4-İrritabl bağırsak sendromu: Yapısal bir bozukluk olmadan kalın bağırsağın fonksiyonel bir hastalığıdır. Hastalarda şişkinlik, kabızlık hatta ishal yanında dışkıda şekil değişiklikleriyle seyreden, günümüzde nedeni henüz belirlenememiş bir hastalıktır. Tedavisinde çok çeşitli ilaçlar yanında psikolojik etkili ilaçlara fayda sağlamaktadır. İrritabl bağırsak sendromunda probiyotiklerin faydasına ilişkin kanıtlar ikna edici değildir.
5-Laktoz intoleransı: Probiyotiklerin laktoz intoleransı için bir yararı kanıtlanmamıştır.
6-Alerji: Probiyotiklerin alerjik durumlar için kesin rolü kanıtlanmamıştır, ancak atopik dermatit için çeşitli müstahzarları olan çocuklar üzerinde yapılan çalışmaların ilk sonuçları umut vericidir.

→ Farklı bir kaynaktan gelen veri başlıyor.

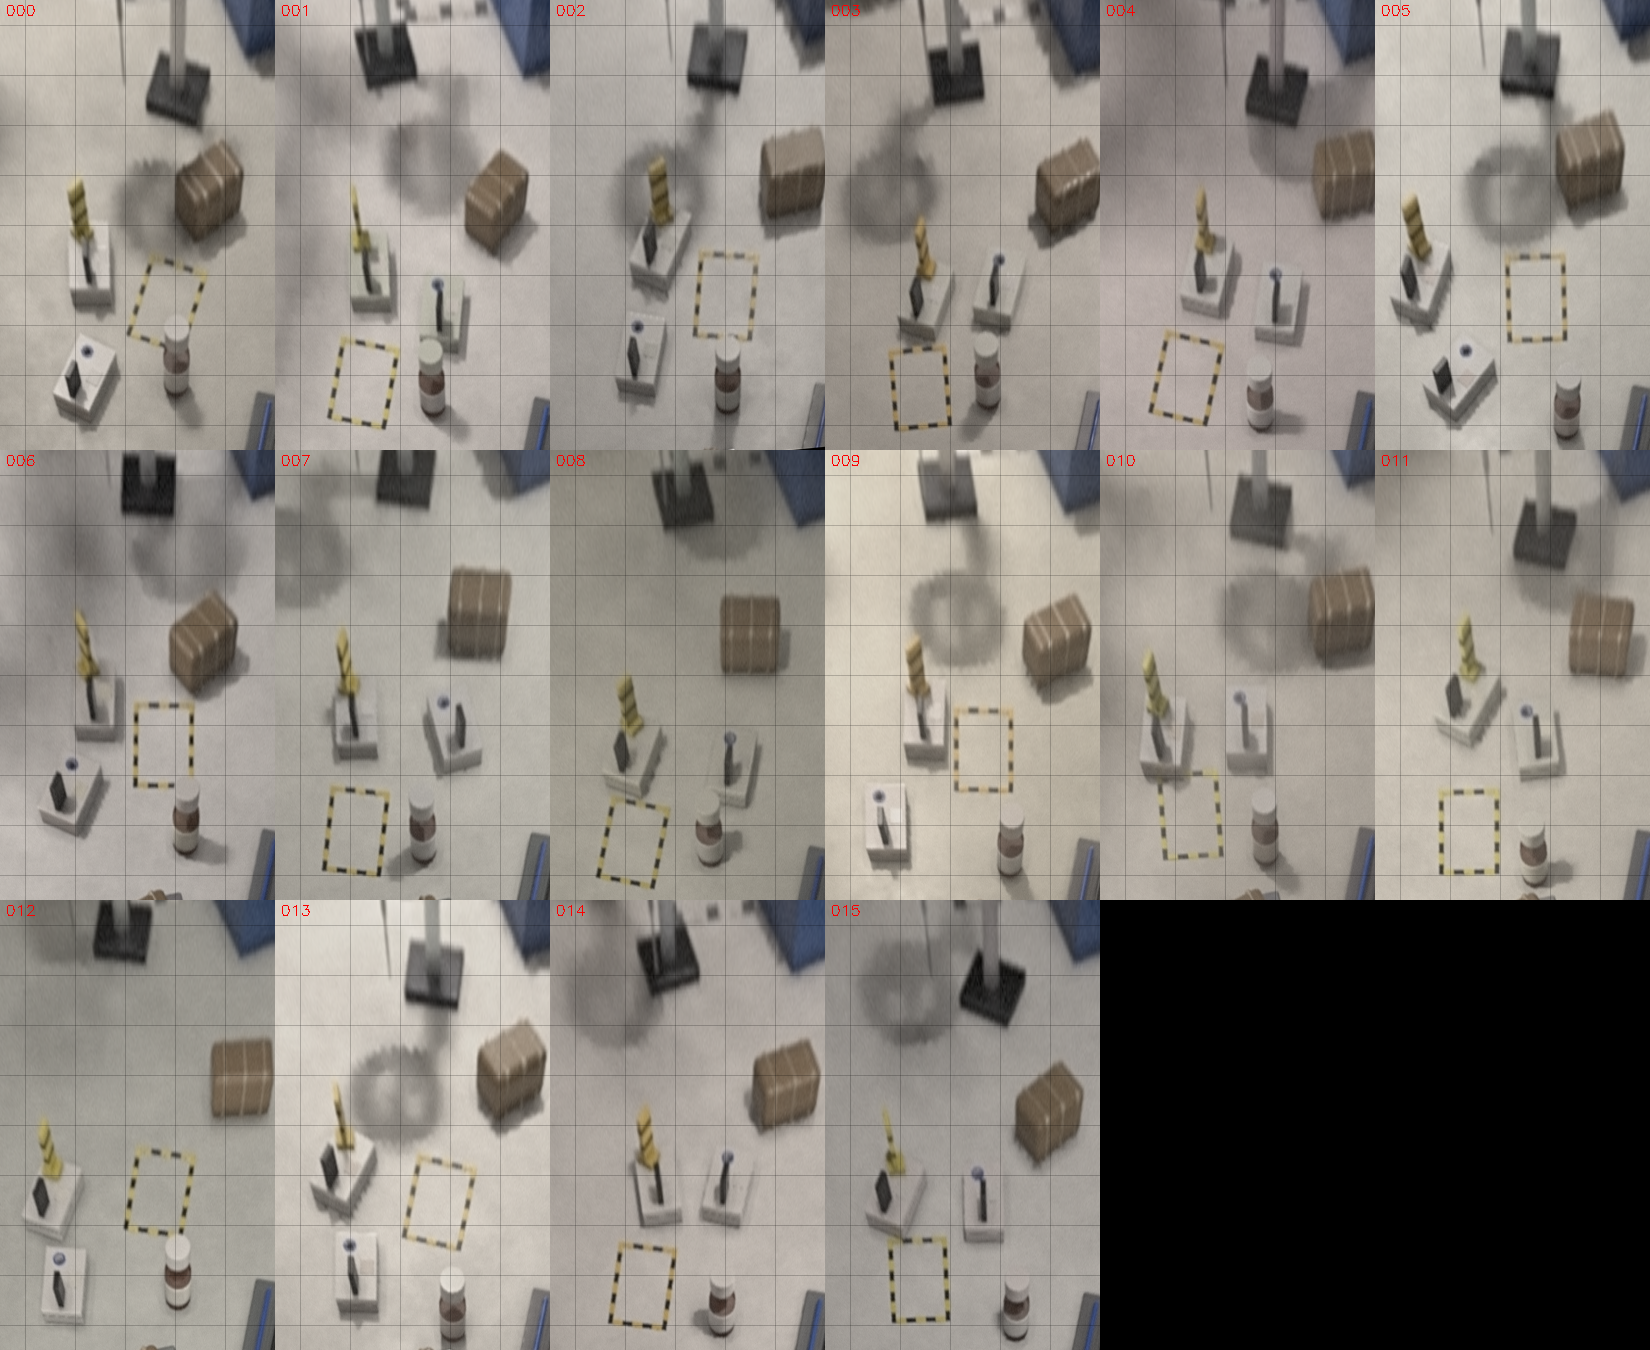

7-Antibiyotiğe bağlı ishal: Bazı antibiyotikler bağırsak mikrobiyotasında değişikliğe neden olarak patojen bir mikroorganizma olan Clostridium Difficile isimli bakterinin bağırsakta çoğalmasına sebep olmaktadır. Bu bakterinin şiddeti kişiden kişiye değişmek üzere kronik ishale sebep olmaktadır. Hastalığın tedavisinde birincil olarak bakteriye etkili antibiyotikler kullanılır. Probiyotiklerin bazı çalışmalarda faydası gösterilmiş ise de bu konuda ortak bir kanaat yoktur. Kesin faydası kanıtlanmamıştır".